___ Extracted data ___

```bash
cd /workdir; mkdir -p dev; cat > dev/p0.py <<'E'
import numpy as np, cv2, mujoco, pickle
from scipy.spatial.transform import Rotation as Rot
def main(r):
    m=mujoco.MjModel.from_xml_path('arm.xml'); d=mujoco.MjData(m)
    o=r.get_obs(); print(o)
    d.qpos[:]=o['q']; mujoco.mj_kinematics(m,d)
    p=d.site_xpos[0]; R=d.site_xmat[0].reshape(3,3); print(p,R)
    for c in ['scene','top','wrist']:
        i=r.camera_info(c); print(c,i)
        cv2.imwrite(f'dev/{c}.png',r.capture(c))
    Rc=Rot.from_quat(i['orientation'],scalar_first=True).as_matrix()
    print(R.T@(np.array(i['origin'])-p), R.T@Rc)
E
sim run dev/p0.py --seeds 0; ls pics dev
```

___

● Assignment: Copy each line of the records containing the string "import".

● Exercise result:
import numpy as np, cv2, mujoco, pickle
from scipy.spatial.transform import Rotation as Rot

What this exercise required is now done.